I expect that very few readers here have heard of Helena Wolinska-Brus.
Here she is. A Polish Jewish woman (or even a Jewish Polish woman) who narrowly escaped death in the Warsaw Ghetto and went on to become a ruthless post-WW2 Stalinist prosecutor, sending various Polish patriots to their murky deaths.
The Marxist Wheel of History turned. Poland’s communist elite also turned against even the most loyal if not servile Jewish members in their midst. Thousands of ‘Zionists’ were effectively driven out of the country. Wolinska-Brus and her husband alas made it to the UK in the mid-1960s and stayed here until they died, enjoying benign liberal middle-class academic life in Oxford.
The one problem they faced was the end of communism and later attempts by the new democratic Polish authorities to extradite Wolinska-Brus back to Poland to answer for her Soviet-era misdeeds. Amazingly W-B used the argument that as a Jew she should not be returned to the “country of Auschwitz and Birkenau” where she would not have a fair trial.
Here is Anne Applebaum back in 1998 carefully if not generously describing her story and the case against her:
It is also true that she was a war hero of sorts: she escaped from the Warsaw ghetto, and later escaped again from a train headed for a concentration camp. “I slipped off and just walked away slowly,” she says. “I knew I would die anyway if I stayed on the train. But they didn’t shoot.” Eventually, she came to be in charge of the office of the General Staff of the People’s Guard, and was afterwards duly decorated by communist Poland, and, according to her husband, by communist Hungary as well.
It is also true, however, that many Poles deeply resent Jews who use their Jewishness as an excuse when they are accused of other crimes. Maria Fieldorf Czarska, the General’s daughter, says bitterly that she doubts Mrs Brus will ever come to trial: “she will say she is old, she will say she is ill, she will say we are anti-semitic.” …

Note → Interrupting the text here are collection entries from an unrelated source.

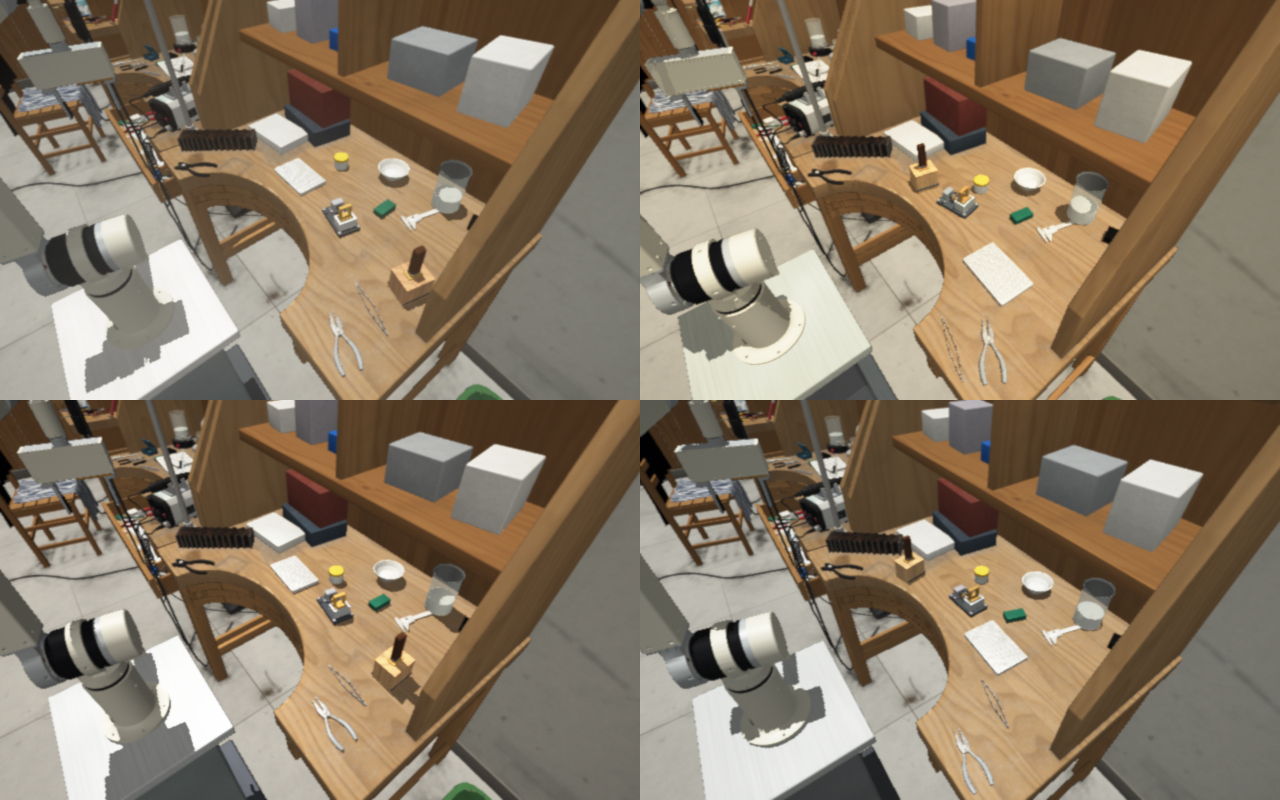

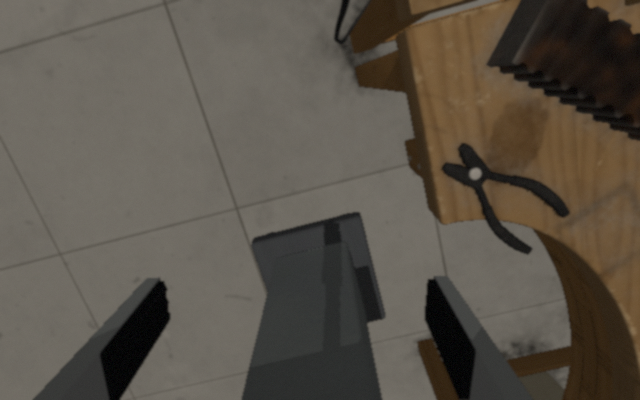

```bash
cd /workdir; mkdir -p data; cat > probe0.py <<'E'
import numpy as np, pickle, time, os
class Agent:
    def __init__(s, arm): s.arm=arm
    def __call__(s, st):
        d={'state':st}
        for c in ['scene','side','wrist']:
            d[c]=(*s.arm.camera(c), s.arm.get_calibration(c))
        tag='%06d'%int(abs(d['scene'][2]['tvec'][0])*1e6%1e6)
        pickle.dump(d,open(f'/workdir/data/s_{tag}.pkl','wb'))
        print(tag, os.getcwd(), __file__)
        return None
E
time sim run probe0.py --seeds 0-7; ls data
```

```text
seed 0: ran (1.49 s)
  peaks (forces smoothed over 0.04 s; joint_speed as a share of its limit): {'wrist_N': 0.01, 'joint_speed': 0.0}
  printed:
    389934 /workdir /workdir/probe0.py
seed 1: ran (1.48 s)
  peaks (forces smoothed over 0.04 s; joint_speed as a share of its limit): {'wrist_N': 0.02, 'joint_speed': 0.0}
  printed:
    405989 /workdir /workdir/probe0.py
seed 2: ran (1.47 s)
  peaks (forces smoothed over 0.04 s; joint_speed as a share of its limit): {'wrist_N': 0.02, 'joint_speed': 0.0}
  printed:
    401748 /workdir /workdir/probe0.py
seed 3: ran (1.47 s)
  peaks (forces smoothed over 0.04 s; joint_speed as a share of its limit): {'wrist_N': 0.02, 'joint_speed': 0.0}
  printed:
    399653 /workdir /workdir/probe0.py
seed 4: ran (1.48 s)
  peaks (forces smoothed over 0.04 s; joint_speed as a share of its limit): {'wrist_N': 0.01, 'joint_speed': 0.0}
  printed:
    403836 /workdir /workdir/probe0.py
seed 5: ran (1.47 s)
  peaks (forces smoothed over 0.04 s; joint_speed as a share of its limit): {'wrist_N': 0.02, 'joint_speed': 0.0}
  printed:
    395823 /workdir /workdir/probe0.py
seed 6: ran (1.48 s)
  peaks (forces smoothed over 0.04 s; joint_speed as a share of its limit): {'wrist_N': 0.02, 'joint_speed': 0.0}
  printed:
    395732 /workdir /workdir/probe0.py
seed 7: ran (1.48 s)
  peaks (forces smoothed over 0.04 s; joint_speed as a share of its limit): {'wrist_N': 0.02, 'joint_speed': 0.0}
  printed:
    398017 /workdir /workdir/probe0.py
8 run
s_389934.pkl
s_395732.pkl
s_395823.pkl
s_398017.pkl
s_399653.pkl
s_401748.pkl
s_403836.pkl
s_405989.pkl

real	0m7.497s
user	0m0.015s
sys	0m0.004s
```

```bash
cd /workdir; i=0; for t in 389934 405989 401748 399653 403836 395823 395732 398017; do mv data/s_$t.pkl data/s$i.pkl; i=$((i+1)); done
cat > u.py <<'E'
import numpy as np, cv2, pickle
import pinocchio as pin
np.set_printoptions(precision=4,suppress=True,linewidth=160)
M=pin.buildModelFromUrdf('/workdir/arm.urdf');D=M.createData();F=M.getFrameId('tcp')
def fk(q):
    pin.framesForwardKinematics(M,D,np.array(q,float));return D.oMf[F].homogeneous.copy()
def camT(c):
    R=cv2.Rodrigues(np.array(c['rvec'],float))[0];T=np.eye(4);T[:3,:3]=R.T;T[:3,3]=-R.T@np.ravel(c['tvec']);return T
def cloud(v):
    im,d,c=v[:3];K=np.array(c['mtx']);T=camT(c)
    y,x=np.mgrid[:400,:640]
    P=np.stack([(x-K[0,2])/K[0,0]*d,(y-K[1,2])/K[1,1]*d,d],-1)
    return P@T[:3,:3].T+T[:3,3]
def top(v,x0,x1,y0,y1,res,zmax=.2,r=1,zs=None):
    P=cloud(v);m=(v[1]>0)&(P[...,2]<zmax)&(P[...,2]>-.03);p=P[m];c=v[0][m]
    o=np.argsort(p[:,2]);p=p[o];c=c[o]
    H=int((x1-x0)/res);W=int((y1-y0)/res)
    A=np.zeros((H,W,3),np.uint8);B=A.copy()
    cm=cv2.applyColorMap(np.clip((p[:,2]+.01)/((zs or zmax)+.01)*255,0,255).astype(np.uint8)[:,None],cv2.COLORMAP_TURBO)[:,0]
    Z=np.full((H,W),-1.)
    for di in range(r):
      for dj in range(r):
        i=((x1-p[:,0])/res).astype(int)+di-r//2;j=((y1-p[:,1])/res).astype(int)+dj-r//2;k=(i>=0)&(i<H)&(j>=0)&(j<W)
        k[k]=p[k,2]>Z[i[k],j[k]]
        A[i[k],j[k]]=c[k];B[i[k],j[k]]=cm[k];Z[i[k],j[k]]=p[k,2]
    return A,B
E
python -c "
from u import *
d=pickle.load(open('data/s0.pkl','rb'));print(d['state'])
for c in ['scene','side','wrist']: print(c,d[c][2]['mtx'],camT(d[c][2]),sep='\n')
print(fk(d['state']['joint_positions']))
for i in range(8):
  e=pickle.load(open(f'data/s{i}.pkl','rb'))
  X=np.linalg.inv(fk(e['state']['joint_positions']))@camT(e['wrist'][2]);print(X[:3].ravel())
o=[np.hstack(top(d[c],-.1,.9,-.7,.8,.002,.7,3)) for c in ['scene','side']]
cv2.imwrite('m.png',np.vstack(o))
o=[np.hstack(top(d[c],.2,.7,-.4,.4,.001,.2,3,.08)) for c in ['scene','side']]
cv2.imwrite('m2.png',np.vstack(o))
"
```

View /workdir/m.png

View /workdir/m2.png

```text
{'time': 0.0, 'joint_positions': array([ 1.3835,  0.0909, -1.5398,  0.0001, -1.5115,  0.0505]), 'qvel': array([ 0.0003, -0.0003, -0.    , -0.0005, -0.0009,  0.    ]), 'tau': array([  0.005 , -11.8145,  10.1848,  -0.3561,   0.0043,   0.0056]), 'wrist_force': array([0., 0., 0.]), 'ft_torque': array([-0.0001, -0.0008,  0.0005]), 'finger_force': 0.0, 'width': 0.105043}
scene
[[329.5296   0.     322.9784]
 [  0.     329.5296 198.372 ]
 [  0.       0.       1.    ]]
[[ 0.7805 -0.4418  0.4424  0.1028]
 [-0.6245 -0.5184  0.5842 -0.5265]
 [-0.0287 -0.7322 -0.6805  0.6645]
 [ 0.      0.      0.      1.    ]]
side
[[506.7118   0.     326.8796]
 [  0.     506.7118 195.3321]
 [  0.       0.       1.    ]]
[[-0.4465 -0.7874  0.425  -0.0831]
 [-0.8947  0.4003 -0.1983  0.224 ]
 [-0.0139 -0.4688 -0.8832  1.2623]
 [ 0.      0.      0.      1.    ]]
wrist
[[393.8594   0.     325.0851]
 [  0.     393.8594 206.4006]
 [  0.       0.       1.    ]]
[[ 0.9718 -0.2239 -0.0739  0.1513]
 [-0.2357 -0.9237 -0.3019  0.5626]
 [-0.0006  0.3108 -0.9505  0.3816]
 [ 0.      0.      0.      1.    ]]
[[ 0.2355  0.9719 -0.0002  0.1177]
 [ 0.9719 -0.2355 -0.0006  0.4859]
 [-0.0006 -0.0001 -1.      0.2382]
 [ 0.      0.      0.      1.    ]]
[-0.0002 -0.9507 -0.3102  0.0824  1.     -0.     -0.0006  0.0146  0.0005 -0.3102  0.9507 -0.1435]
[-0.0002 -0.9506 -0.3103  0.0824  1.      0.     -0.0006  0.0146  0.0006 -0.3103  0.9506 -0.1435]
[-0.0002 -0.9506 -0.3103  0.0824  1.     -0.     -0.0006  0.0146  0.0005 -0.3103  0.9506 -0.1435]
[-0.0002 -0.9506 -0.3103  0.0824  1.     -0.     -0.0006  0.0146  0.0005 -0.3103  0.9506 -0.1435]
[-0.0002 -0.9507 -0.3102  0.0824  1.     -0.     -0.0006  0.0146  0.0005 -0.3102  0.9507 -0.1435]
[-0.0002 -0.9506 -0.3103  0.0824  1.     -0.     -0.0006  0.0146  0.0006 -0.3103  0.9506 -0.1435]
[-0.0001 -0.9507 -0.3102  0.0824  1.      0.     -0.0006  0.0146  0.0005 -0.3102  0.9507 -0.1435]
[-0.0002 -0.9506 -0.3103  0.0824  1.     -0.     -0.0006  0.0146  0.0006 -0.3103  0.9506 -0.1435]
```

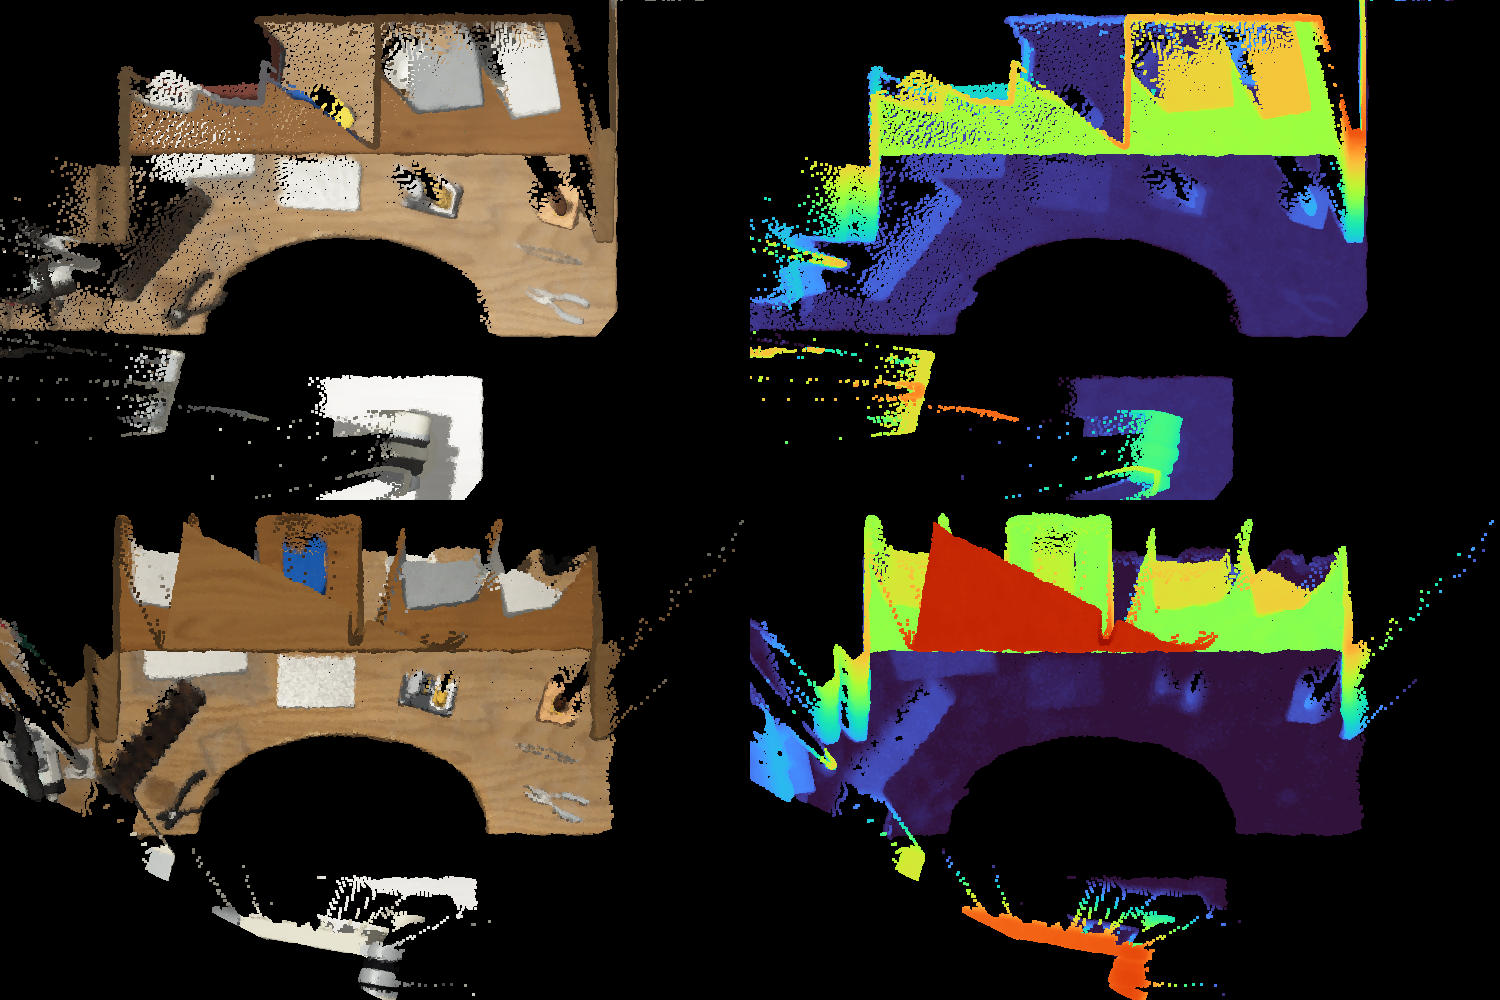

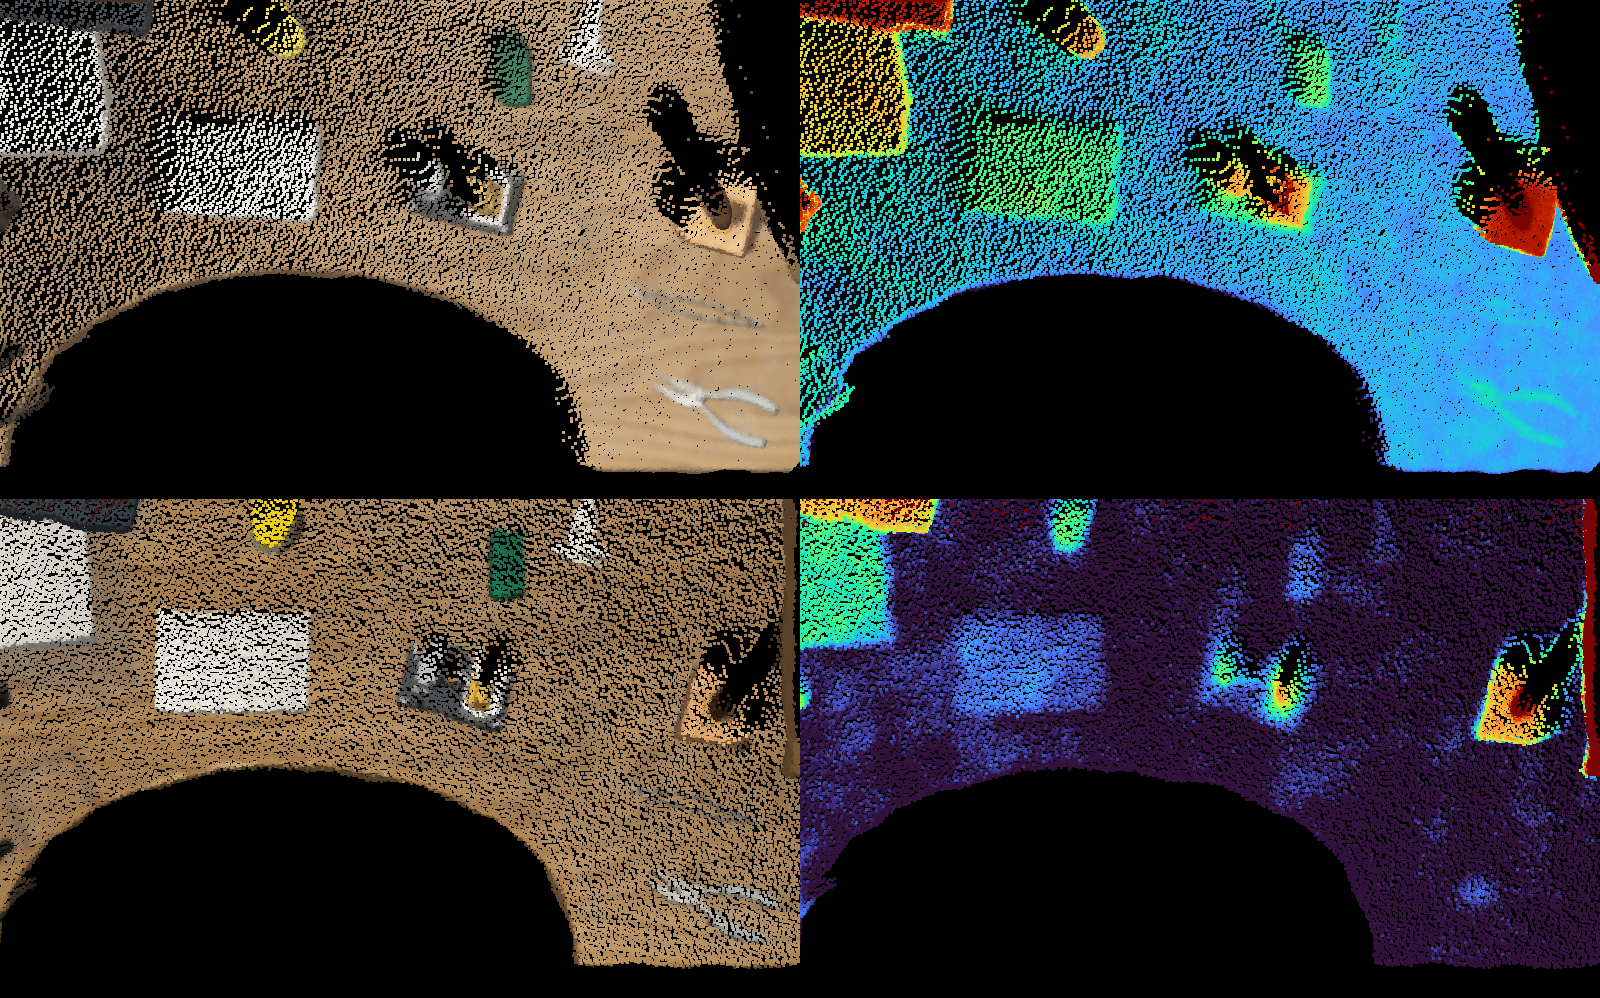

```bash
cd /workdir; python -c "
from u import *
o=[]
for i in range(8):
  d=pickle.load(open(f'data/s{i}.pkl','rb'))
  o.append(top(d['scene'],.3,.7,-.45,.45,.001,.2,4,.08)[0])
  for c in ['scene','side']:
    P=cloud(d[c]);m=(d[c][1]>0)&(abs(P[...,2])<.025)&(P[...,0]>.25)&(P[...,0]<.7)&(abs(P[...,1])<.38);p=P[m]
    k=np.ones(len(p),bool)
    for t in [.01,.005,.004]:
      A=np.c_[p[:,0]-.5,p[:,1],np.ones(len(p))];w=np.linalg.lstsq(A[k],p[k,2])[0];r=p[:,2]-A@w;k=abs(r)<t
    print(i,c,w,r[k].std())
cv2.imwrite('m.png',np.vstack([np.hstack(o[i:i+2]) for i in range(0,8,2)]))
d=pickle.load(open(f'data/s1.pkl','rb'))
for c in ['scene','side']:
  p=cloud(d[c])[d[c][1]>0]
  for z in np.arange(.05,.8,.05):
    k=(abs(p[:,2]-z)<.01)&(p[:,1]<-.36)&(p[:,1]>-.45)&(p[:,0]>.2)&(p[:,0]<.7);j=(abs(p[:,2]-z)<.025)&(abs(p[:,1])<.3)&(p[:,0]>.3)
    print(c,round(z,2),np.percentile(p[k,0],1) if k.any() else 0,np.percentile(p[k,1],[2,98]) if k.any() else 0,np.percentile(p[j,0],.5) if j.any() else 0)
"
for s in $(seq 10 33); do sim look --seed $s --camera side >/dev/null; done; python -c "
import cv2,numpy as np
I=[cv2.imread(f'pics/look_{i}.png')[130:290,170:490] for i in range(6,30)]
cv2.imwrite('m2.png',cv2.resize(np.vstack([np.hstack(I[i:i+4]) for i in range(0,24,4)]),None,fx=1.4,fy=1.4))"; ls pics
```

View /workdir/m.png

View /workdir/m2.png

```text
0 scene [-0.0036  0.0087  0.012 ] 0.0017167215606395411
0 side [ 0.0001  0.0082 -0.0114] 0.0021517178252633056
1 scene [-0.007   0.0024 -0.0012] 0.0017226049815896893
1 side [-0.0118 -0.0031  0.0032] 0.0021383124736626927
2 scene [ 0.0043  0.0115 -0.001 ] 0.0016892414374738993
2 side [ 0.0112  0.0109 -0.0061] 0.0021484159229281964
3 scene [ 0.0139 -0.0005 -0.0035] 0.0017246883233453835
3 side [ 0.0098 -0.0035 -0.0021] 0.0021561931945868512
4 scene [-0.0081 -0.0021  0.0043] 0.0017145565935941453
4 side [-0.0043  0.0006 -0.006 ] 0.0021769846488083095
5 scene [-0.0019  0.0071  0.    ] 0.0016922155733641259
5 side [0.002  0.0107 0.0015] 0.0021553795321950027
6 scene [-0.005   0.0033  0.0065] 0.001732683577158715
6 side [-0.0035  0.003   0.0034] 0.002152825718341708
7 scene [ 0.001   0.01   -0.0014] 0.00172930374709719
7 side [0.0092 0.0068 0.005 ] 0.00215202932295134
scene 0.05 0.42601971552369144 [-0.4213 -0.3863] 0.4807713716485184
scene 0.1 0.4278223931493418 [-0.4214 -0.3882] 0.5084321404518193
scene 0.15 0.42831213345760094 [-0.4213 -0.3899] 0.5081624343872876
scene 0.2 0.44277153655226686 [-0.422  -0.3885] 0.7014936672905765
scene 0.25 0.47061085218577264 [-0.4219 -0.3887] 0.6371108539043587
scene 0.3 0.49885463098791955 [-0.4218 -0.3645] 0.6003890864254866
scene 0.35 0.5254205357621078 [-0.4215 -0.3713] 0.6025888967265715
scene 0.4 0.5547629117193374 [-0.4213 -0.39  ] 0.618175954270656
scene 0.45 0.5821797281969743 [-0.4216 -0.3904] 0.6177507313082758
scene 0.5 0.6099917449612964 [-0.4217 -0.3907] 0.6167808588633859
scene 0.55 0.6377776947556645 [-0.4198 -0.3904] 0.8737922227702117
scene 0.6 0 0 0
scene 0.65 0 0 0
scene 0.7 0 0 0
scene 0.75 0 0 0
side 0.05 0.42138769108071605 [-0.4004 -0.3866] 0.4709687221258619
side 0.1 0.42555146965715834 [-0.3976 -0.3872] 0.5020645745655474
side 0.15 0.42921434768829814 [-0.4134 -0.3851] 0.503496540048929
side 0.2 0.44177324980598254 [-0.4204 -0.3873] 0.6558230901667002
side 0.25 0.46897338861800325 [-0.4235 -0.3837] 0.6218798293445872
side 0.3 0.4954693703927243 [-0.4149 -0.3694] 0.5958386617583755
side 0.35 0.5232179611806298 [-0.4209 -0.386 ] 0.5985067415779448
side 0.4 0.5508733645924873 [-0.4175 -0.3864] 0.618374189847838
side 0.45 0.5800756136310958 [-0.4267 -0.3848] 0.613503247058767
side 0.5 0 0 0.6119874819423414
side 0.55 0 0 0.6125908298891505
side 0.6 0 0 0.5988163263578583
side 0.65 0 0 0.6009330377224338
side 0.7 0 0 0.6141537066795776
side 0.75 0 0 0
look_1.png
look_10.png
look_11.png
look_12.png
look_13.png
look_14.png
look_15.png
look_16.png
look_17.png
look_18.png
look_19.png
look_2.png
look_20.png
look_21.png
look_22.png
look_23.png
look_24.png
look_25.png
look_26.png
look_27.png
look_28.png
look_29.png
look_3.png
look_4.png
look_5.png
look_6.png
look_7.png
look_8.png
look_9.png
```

This Polish view matters, because it is Polish justice which is at stake. This isn’t an Anglo-Saxon debate, anymore than is the debate about the extradition of General Pinochet: the exploration of a totalitarian past isn’t a British passion.
One Polish government official formulates the problem like this: “Just because Jews were victims of crimes against humanity, does that mean they cannot be tried for crimes against humanity themselves?” That is not a British question, and few British people would ask it. But now it will be Britain’s problem to resolve.
In the end the many procedural hurdles that an extraditing state needs to overcome proved too high for Poland. HW-B battled away in the English courts and the case drifted to and fro depending on how zealous successive Polish governments were in pursuing it. The case crossed my desk when I was Ambassador in Warsaw and Radek Sikorski was Defence Minister – he made another push to effect a successful extradition before it was too late.
Eventually HW-B died in late 2008, and that was that.
This is an extraordinary story, when you think about it. Vigorous efforts continue to track down and bring to trial elderly Nazi war crimes suspects while they are still alive. I can’t think of a case of a former communist monster being extradited to face justice.
As the HW-B case shows, in such cases the individual accused of crimes against humanity typically turn the tables, using liberal legal defences to fend off extradition and making the general case that after so much time any trial for events decades earlier in utterly different circumstances can not be substantively fair.
This trite appeal to ‘fairness’ argument may win some instinctive sympathy from the public, as well as benefit from active support from those who for one reason or another want to see Soviet crimes left quietly unearthed.
Yet we never hear much of the ‘fairness’ argument as delivered on behalf of the victims of such people by their surviving friends and relatives. Nor do we hear much about the value-in-itself of symbolic justice – the very fact that people like HW-B stand on trial and have to stare at the documents they themselves signed, describing their wicked deeds as servants of a wicked system.